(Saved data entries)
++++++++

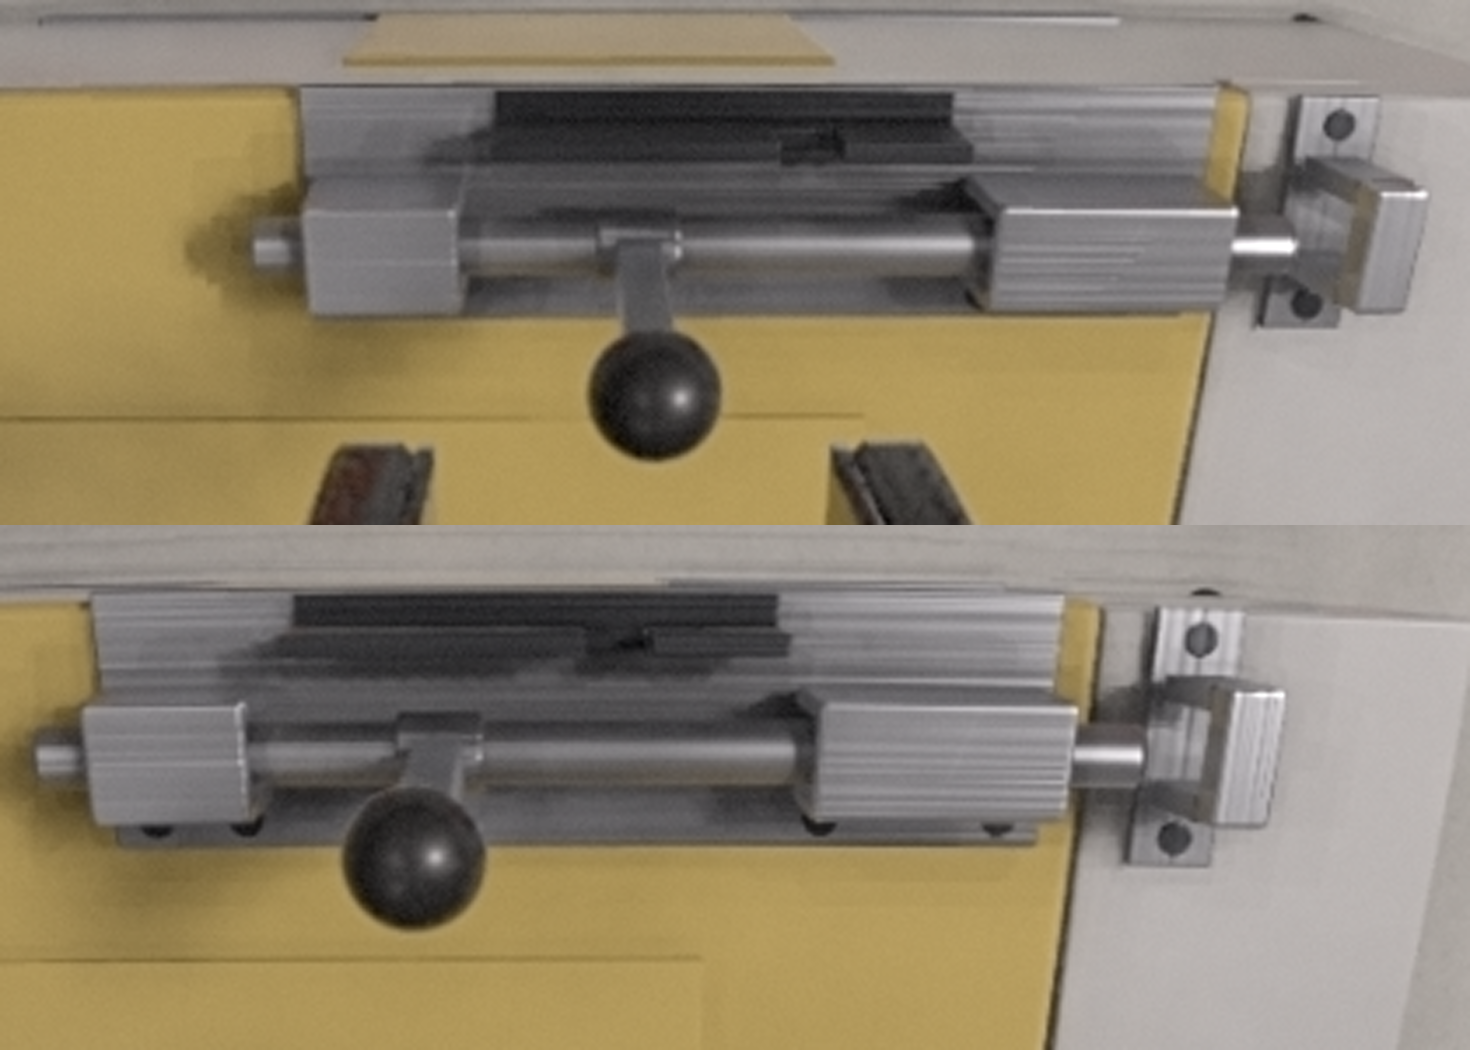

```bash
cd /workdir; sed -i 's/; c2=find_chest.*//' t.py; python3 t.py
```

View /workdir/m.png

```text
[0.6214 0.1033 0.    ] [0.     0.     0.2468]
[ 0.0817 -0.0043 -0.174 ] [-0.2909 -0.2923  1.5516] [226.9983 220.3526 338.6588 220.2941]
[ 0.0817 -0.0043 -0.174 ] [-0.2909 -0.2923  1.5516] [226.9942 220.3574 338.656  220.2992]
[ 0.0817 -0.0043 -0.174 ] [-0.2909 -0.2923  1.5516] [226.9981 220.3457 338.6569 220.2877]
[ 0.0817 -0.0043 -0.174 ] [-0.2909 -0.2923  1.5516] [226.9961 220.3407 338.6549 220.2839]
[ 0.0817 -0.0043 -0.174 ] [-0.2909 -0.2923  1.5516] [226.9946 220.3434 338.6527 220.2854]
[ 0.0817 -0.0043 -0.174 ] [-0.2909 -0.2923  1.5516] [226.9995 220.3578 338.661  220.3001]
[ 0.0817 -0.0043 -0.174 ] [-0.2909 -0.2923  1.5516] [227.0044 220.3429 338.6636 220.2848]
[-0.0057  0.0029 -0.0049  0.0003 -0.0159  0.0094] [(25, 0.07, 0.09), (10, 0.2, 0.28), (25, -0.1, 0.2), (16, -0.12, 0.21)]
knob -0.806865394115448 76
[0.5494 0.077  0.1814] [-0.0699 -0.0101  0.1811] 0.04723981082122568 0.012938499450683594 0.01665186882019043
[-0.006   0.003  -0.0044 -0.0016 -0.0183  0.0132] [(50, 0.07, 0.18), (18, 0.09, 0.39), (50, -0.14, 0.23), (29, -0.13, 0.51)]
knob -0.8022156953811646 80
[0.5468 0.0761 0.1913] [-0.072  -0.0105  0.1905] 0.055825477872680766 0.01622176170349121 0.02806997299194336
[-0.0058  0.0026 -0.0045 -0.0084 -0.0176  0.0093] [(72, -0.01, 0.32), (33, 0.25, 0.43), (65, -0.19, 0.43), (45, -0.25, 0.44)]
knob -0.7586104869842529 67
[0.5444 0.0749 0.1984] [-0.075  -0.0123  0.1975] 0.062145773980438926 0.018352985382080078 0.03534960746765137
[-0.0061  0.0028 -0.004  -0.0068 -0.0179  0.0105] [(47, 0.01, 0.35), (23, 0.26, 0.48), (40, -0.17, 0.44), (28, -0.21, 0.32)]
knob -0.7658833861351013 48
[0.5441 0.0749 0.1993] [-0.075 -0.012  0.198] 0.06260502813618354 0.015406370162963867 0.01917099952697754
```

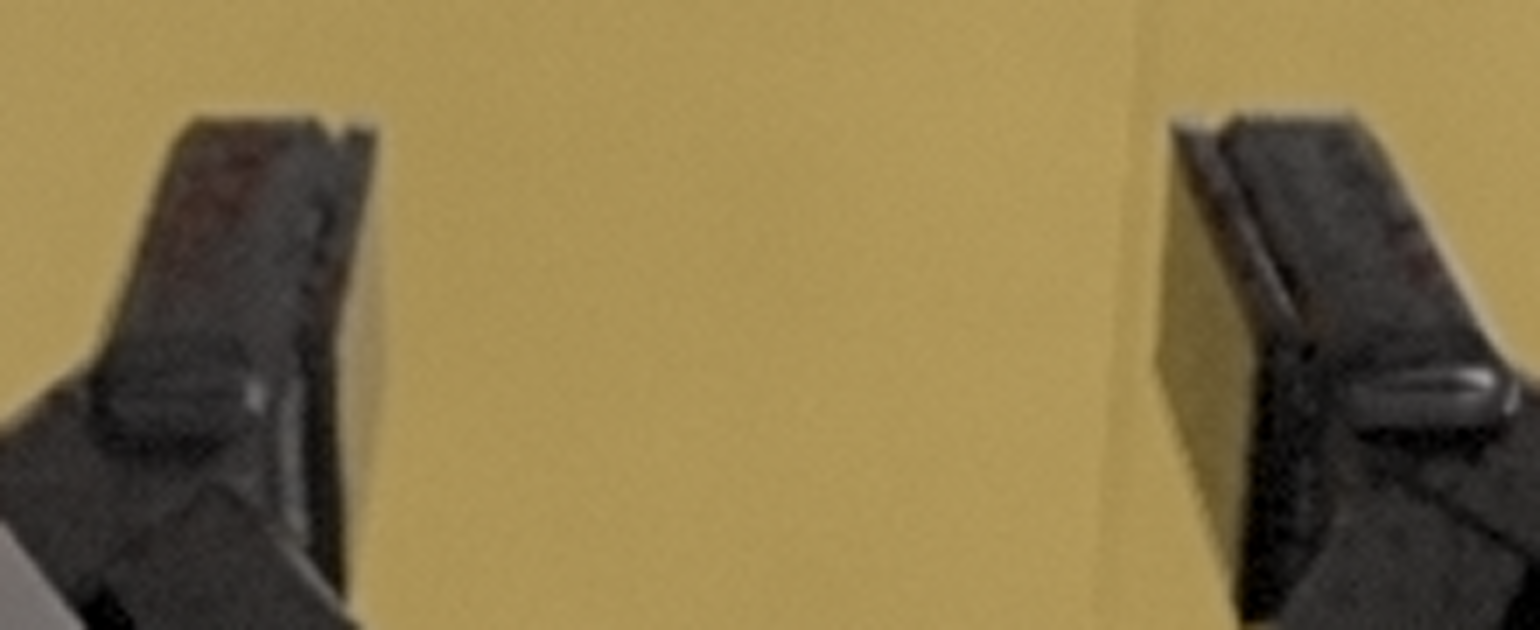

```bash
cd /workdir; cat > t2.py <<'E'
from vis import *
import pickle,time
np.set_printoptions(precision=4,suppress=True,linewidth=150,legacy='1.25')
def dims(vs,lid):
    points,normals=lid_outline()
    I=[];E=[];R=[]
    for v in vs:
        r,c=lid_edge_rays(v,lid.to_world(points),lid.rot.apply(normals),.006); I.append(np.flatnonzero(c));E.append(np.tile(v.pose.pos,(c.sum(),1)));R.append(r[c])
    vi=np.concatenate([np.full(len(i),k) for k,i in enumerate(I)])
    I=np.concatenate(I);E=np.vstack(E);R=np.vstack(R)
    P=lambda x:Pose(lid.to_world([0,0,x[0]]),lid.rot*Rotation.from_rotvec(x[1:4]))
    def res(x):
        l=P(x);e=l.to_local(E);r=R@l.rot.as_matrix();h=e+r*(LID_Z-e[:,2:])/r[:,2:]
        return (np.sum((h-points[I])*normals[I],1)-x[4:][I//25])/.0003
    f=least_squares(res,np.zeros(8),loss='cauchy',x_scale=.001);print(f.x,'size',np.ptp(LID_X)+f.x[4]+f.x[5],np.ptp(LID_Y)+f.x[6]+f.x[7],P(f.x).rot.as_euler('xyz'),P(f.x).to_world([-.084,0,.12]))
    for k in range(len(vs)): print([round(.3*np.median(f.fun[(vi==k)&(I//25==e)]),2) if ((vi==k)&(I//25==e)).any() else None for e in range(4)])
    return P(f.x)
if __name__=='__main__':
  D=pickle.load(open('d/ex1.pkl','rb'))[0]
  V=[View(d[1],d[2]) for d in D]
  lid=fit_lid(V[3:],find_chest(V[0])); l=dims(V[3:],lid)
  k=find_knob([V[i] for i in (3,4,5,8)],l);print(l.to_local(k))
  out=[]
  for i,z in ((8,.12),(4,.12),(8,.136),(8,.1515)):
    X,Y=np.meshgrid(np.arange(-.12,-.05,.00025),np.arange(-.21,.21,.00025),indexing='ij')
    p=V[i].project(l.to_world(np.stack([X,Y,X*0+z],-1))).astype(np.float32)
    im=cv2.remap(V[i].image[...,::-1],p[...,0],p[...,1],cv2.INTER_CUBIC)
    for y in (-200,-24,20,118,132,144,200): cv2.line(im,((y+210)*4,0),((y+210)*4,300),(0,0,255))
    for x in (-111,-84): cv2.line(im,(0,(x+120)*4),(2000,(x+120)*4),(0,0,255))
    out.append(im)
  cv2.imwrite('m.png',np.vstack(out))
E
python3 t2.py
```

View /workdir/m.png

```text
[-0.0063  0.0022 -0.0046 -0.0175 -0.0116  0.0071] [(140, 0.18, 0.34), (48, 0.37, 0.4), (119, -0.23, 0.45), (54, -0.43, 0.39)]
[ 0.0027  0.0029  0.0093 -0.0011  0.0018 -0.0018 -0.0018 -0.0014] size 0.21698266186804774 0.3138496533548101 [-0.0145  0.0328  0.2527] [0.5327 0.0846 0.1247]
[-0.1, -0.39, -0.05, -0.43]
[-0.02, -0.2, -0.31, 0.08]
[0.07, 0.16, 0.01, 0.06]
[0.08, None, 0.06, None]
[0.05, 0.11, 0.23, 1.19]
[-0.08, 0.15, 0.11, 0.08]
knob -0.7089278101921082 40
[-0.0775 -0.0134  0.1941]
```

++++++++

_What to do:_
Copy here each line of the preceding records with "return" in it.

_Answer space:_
        return (np.sum((h-points[I])*normals[I],1)-x[4:][I//25])/.0003
    return P(f.x)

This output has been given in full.